Maine Gov. Janet Mills has enacted a bill making her state the first to ban single-use food and drink containers made from polystyrene foam.
The legislation, which Mills signed into law Tuesday, will take effect in 2021. It prohibits so-called "covered establishments" — like restaurants and grocery stores — from using the containers. Exempted are hospitals, seafood shippers and state-funded meals-on-wheels programs.

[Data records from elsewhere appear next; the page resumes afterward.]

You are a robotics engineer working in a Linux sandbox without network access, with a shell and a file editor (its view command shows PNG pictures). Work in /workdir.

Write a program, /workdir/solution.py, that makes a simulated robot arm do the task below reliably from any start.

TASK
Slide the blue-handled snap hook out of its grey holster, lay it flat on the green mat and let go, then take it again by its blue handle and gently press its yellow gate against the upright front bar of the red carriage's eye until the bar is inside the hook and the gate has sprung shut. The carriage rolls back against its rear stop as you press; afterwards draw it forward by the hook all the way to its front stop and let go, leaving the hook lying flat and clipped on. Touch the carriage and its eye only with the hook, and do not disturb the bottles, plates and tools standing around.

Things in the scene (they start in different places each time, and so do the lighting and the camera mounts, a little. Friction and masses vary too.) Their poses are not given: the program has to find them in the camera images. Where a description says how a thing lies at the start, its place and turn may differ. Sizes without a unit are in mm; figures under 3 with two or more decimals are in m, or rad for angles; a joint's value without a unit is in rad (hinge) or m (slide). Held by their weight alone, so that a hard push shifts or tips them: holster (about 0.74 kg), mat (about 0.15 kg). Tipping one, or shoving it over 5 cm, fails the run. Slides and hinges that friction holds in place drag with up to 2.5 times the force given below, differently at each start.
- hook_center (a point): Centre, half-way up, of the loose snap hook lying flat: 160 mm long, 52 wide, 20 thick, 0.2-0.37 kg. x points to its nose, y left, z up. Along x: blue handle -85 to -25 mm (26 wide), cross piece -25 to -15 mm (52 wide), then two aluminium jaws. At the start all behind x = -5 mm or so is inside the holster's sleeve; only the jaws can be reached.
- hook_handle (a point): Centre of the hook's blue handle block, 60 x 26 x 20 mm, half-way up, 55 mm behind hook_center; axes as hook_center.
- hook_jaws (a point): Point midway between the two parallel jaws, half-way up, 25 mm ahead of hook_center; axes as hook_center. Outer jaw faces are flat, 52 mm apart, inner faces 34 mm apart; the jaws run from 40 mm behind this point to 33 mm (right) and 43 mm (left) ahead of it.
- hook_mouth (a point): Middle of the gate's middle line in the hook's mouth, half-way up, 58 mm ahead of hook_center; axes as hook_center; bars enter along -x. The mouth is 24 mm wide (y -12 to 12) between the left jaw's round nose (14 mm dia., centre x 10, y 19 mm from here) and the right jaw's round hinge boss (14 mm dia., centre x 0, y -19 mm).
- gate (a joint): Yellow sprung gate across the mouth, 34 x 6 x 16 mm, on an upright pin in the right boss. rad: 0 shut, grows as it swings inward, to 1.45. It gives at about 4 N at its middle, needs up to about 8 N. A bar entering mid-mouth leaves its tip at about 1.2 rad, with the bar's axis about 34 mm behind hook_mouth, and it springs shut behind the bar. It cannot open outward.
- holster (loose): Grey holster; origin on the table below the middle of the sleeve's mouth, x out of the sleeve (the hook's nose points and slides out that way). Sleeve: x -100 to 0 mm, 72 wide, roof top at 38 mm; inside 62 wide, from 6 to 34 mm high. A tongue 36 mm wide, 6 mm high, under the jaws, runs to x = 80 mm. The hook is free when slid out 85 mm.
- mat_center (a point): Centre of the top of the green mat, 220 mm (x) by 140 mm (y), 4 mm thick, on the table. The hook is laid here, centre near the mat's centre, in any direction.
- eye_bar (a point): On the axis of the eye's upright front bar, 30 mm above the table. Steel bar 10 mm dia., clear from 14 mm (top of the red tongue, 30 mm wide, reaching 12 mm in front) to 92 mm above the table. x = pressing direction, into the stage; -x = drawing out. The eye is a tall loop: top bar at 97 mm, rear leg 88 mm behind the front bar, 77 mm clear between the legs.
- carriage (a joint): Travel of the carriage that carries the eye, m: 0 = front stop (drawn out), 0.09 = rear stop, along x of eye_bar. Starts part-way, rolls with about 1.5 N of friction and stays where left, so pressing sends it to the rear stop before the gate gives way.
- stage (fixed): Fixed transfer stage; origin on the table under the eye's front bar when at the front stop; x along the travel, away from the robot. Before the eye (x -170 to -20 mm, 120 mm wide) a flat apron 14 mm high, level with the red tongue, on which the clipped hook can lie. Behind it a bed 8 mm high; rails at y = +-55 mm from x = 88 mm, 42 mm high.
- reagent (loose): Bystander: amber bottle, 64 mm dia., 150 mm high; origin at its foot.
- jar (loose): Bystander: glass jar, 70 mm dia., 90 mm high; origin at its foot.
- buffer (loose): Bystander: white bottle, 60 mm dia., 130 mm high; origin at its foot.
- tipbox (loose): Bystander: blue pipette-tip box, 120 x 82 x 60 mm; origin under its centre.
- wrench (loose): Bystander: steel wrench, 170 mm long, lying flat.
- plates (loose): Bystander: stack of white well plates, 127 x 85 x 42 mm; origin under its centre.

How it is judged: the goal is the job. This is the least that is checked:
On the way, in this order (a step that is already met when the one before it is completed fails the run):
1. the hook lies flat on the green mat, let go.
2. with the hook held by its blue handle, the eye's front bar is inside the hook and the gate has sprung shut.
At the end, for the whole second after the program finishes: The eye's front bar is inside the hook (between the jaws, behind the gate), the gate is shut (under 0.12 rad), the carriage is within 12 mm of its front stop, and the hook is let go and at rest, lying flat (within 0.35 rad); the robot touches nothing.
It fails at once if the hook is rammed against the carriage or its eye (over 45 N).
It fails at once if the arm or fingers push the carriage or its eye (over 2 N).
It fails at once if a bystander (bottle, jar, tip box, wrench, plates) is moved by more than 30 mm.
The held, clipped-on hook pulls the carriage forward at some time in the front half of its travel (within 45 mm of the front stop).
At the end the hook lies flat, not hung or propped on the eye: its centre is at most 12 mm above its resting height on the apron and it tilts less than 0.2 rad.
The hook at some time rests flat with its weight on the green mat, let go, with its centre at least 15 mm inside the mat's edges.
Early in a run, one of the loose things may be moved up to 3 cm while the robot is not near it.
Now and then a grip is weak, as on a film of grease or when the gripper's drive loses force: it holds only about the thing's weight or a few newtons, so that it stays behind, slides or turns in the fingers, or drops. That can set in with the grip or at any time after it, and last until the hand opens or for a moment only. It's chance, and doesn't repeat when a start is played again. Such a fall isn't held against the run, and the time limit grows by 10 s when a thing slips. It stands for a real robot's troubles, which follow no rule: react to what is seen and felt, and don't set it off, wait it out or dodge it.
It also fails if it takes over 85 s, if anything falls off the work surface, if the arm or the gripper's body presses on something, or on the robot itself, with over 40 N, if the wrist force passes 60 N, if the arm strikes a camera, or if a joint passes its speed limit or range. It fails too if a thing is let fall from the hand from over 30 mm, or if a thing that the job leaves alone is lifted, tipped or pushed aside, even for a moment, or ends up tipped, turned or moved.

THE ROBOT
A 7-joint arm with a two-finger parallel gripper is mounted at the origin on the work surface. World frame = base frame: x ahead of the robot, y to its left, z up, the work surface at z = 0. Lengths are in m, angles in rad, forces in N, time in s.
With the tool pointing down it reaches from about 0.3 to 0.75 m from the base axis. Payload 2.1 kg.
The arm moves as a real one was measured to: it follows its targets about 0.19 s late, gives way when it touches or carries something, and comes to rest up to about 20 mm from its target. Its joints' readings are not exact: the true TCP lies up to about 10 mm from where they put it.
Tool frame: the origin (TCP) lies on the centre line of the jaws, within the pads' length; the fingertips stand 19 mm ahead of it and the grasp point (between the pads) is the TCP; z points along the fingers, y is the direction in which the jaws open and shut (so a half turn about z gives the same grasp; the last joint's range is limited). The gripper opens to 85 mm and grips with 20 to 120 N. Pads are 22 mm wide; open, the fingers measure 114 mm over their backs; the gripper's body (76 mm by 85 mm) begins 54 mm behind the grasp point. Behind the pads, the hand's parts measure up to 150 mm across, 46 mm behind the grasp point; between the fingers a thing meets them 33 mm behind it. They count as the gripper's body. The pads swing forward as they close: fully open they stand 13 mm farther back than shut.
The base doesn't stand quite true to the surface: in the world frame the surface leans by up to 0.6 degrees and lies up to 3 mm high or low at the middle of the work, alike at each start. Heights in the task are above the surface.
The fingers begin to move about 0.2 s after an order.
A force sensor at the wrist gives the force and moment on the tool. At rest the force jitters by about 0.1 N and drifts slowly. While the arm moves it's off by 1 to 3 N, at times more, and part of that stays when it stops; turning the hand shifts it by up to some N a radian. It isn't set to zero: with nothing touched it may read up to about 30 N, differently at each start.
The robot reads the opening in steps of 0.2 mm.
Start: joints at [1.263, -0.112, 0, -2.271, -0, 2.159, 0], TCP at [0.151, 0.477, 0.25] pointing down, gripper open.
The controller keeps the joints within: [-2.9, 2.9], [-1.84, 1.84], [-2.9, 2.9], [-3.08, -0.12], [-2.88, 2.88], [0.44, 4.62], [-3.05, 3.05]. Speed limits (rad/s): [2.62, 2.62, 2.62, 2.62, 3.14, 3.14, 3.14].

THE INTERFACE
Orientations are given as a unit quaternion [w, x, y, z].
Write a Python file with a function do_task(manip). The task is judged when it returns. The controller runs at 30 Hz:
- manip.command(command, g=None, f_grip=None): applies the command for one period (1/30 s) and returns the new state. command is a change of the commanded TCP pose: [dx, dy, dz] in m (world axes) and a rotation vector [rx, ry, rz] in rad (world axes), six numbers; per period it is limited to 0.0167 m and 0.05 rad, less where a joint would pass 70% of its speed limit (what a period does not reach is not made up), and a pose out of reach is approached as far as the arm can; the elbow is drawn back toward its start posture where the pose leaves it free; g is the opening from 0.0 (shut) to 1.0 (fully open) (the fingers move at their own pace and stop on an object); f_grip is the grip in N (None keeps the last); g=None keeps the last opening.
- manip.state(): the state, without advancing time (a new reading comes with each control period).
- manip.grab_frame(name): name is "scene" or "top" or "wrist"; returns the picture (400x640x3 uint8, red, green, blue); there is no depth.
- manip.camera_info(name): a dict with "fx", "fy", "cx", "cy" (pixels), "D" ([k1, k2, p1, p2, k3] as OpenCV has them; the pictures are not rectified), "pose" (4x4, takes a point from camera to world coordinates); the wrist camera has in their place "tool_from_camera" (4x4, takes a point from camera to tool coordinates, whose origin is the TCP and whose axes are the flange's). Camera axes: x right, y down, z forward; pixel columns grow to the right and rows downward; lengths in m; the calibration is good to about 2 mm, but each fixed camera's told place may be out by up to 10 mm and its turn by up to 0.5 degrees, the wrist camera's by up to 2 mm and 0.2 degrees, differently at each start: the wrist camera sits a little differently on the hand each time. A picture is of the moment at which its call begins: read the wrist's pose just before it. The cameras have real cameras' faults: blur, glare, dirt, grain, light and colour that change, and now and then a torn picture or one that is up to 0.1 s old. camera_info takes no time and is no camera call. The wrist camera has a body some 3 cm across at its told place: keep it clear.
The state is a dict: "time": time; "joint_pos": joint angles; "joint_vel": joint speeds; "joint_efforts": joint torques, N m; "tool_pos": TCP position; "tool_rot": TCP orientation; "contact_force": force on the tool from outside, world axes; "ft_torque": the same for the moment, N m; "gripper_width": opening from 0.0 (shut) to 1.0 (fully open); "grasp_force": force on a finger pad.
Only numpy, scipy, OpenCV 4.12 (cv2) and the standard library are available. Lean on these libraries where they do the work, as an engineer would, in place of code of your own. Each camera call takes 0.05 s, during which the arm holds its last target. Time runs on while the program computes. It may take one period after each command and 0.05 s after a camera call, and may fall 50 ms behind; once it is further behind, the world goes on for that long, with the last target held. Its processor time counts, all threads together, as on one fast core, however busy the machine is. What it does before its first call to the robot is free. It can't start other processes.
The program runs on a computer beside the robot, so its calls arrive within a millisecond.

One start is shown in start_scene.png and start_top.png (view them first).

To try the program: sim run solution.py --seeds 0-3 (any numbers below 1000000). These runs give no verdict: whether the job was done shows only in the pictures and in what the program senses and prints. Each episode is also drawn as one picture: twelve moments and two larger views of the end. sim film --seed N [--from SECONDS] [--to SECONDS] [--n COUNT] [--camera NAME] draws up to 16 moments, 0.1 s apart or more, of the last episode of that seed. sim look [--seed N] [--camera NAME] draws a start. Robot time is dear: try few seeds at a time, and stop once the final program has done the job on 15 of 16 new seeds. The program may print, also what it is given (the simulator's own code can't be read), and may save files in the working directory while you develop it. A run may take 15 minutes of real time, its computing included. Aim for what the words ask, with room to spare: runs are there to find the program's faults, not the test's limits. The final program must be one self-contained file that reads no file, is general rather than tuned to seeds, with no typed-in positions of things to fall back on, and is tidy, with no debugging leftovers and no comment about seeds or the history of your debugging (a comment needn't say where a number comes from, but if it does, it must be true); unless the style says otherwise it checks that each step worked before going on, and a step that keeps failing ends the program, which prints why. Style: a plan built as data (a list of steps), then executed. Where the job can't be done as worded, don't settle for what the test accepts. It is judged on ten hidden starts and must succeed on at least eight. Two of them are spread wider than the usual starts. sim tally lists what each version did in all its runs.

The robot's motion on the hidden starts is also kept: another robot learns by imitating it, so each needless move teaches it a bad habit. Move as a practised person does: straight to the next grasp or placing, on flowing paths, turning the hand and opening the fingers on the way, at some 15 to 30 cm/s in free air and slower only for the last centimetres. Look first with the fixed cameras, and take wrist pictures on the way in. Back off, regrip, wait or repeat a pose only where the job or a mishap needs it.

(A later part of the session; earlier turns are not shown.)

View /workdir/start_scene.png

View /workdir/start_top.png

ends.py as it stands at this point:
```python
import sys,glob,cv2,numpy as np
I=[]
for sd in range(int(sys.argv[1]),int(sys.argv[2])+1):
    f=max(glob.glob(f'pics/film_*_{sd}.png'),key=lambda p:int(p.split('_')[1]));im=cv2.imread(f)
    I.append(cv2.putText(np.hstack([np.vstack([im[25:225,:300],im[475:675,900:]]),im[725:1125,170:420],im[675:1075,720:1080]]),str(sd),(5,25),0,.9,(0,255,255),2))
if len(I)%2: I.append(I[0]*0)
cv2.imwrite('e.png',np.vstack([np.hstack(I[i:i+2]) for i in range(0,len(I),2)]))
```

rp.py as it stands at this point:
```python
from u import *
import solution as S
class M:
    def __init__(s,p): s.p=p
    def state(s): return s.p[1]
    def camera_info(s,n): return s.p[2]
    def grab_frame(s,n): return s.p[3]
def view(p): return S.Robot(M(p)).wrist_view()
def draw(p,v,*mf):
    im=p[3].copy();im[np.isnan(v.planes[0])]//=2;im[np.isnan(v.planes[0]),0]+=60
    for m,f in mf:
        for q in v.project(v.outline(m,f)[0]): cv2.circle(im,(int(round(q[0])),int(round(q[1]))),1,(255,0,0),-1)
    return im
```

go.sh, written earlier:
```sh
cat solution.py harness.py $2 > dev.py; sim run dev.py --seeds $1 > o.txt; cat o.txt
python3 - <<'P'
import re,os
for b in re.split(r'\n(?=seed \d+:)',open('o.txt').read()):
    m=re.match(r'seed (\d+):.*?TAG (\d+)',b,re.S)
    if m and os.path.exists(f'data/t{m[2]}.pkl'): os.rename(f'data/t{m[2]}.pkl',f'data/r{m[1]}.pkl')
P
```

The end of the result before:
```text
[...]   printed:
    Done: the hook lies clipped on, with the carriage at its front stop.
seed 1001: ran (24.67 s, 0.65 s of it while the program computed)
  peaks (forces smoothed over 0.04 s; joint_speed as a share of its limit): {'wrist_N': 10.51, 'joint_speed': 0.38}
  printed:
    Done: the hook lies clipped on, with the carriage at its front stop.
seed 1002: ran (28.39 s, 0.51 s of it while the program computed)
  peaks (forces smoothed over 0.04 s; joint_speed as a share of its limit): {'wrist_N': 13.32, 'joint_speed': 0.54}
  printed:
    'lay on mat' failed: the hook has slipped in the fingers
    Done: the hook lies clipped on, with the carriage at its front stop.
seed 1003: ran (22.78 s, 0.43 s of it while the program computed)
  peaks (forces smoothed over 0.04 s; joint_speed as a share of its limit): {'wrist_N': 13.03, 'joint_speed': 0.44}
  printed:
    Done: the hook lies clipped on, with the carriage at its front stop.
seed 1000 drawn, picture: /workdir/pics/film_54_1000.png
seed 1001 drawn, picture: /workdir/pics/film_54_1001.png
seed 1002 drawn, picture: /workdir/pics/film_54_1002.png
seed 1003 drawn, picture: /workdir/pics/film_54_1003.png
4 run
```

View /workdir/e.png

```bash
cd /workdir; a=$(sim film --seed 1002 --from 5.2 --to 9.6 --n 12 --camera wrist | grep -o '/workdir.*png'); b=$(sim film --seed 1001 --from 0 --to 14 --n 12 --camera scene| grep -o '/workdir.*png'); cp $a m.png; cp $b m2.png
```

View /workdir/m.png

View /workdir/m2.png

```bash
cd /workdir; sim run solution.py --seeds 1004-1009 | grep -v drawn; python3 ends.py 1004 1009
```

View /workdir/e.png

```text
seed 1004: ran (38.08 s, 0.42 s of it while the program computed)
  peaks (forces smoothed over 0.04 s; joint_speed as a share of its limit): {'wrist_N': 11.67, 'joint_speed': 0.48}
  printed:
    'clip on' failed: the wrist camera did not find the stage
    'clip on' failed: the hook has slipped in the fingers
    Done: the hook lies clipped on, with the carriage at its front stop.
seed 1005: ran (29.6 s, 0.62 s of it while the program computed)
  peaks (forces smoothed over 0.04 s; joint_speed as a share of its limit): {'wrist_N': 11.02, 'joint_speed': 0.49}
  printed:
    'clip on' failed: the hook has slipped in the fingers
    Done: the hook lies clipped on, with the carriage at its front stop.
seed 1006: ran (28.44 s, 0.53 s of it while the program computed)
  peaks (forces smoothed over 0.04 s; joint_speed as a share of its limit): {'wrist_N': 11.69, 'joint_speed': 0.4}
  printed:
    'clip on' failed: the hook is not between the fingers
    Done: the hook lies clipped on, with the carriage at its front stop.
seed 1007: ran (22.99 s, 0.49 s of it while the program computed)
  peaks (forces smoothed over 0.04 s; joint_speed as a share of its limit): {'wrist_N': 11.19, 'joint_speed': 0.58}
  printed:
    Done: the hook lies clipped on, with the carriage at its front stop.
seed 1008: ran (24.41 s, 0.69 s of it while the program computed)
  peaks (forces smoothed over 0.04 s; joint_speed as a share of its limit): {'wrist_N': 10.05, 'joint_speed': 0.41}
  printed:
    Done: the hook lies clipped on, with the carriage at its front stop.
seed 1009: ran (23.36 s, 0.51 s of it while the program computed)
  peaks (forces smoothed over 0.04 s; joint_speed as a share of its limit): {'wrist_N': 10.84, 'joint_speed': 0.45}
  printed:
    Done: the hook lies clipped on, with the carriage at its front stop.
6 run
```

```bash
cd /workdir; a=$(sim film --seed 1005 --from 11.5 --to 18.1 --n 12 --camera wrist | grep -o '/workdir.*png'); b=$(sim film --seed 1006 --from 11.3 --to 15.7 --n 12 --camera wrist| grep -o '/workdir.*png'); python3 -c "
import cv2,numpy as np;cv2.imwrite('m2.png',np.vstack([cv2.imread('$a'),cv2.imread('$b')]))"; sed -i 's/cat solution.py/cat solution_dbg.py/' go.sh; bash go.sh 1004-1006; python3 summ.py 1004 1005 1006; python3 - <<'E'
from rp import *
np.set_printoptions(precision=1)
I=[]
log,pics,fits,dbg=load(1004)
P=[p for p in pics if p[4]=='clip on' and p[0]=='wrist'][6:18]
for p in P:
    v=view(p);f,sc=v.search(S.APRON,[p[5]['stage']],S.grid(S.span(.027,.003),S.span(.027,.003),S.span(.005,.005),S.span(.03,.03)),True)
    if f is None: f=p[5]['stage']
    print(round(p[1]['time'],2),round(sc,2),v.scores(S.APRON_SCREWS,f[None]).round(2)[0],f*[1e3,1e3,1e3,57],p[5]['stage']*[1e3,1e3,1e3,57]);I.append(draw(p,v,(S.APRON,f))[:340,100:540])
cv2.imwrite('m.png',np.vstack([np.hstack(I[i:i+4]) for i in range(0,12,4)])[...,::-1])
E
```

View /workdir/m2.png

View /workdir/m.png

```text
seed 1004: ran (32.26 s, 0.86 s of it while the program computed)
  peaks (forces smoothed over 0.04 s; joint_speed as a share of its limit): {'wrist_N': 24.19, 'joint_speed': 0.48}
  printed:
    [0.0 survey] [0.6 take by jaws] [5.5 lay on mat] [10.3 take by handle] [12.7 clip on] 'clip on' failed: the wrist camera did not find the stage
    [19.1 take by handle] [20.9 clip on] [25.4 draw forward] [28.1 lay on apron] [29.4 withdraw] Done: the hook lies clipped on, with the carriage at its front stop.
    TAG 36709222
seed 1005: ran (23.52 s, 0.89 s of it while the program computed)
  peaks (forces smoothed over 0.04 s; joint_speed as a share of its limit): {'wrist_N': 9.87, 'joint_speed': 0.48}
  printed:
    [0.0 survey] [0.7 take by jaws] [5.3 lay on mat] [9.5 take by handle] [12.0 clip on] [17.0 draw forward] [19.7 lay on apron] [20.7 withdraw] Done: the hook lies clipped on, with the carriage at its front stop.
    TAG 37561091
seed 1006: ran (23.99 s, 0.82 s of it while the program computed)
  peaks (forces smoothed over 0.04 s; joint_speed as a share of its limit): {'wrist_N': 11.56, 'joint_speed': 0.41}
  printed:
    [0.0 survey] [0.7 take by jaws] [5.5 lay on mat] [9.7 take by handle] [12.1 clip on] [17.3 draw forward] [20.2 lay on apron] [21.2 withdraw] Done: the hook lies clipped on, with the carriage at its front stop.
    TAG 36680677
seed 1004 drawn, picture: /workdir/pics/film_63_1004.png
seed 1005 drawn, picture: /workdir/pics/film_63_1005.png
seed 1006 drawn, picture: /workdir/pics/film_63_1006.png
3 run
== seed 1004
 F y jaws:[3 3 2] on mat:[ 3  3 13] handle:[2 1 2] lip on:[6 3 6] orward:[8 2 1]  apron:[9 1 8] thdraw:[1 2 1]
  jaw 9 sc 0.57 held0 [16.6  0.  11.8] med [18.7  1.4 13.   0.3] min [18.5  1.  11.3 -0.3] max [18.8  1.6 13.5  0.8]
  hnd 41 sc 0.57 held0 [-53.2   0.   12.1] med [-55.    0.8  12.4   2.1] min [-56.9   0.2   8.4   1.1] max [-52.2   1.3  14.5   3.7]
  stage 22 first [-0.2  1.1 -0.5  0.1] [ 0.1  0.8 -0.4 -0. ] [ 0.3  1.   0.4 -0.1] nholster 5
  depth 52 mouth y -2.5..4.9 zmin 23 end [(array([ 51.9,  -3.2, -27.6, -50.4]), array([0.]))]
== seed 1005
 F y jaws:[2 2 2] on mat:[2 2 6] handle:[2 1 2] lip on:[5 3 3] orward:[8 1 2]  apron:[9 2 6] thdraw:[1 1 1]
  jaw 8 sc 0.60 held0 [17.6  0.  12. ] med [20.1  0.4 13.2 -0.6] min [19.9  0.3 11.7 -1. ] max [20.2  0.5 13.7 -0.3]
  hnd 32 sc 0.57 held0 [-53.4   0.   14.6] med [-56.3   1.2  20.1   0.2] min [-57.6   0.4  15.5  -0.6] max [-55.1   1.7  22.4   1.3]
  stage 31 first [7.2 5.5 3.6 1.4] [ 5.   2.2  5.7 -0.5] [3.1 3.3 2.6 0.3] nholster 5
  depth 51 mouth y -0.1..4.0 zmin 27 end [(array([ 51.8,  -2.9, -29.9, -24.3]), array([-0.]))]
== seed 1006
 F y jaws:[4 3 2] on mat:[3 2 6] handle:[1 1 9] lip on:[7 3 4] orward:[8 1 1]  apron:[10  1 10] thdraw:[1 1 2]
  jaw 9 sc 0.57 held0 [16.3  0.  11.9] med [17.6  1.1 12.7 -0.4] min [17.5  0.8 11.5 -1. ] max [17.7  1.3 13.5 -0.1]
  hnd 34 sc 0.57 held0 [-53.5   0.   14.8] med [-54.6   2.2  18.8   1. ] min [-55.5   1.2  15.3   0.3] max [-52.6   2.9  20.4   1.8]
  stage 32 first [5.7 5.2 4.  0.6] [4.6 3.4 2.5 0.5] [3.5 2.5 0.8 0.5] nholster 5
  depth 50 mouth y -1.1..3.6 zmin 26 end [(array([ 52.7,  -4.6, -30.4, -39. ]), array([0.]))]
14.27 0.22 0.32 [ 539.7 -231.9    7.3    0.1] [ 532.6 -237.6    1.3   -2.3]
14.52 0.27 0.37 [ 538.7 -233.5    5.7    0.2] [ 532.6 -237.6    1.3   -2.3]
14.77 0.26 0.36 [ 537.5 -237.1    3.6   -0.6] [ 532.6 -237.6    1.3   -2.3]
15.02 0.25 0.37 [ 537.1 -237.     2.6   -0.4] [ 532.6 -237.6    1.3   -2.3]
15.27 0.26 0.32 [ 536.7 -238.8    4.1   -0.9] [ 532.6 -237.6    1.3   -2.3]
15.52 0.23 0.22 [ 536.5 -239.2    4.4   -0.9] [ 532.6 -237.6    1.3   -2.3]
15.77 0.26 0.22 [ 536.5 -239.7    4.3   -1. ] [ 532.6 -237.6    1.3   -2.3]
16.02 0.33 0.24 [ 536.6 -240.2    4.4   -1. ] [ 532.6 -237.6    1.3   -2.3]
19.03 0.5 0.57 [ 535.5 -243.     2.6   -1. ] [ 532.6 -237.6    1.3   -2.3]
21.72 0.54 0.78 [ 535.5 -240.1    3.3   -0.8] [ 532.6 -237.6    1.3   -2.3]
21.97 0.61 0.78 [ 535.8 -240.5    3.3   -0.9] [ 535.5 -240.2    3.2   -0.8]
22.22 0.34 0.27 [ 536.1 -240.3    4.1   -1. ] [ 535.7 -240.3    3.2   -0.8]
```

Mills, a Democrat, called the new law an "important step forward in protecting our environment." The governor said it creates consistency for businesses while providing time to adjust.
Environmental groups have sought such bans amid rising public awareness of throwaway plastic accumulating in the oceans.
"With the threats posed by plastic pollution becoming more apparent, costly, and even deadly to wildlife, we need to be doing everything possible to limit our use and better manage our single-use plastics — starting with eliminating the use of unnecessary forms like plastic foam," said Sarah Lakeman, Sustainable Maine director at the Natural Resources Council of Maine.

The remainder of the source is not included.